O chefe de direitos humanos das Nações Unidas, Zeid Ra’ad Al-Hussein, manifestou profunda preocupação com o fechamento de centenas de organizações não governamentais no Egito, bem como os processos contra diversos defensores dos direitos humanos. Segundo a ONU, os incidentes ocorrem desde novembro de 2014. A Organização pediu ao governo que dê um fim a essa medidas repressivas.

Um tribunal decidiu esta semana sobre o congelamento de bens de dois destacados defensores dos direitos humanos que são acusados de receber ilegalmente 1,5 milhão de dólares em financiamento de um governo estrangeiro. Seus processos fazem parte de um caso que remonta a 2011, quando 43 funcionários de ONGs internacionais foram acusados de receber fundos de um governo estrangeiro sem uma licença.

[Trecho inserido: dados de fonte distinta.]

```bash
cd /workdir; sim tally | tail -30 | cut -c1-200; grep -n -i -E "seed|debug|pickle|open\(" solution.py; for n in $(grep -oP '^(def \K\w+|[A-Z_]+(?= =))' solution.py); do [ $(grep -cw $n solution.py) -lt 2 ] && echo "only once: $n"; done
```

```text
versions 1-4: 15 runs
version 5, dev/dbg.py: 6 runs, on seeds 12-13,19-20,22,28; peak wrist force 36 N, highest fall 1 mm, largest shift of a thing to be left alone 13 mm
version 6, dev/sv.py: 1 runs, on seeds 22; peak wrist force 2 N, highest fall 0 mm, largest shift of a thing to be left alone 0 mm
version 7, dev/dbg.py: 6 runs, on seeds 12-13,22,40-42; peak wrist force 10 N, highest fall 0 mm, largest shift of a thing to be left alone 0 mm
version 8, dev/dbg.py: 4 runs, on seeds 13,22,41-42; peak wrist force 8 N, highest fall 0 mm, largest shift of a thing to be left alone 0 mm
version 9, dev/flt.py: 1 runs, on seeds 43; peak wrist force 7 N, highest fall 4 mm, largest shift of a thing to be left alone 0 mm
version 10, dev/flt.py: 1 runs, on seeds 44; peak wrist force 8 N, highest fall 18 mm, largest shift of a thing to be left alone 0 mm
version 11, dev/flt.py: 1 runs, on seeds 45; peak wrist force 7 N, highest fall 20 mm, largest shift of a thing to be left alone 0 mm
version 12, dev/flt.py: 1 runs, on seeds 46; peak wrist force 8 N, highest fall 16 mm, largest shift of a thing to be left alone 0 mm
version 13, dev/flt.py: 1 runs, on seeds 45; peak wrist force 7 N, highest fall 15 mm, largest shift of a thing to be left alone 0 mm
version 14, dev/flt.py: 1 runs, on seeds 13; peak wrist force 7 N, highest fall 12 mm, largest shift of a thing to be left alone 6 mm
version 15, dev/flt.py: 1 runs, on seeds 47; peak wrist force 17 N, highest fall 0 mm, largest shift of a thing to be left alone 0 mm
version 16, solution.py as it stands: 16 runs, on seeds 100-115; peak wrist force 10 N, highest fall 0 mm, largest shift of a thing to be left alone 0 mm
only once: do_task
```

Muitas organizações têm sido dissolvidas sob uma lei de 2002 que regula as ONGs no Egito. Muitas outras organização não governamentais também têm sido dissolvidas por causa de suas supostas ligações com a Irmandade Muçulmana, considerada uma organização terrorista pelos tribunais egípcios. Em apenas um dia de março, pelo menos 20 ONGs foram dissolvidas em uma região do país.

Ativistas de direitos humanos, jornalistas e ativistas políticos também foram sujeitos a proibições de viajar. De acordo com fontes egípcias, centenas de pessoas foram impedidas de entrar ou sair do país, em muitos casos sem qualquer ordem judicial.

Restrições como essas violam as obrigações do Egito sob o Pacto Internacional de Direitos Civis e Políticos, que garante as liberdades de associação e de expressão. Elas também violam a Constituição egípcia, acrescentou Zeid.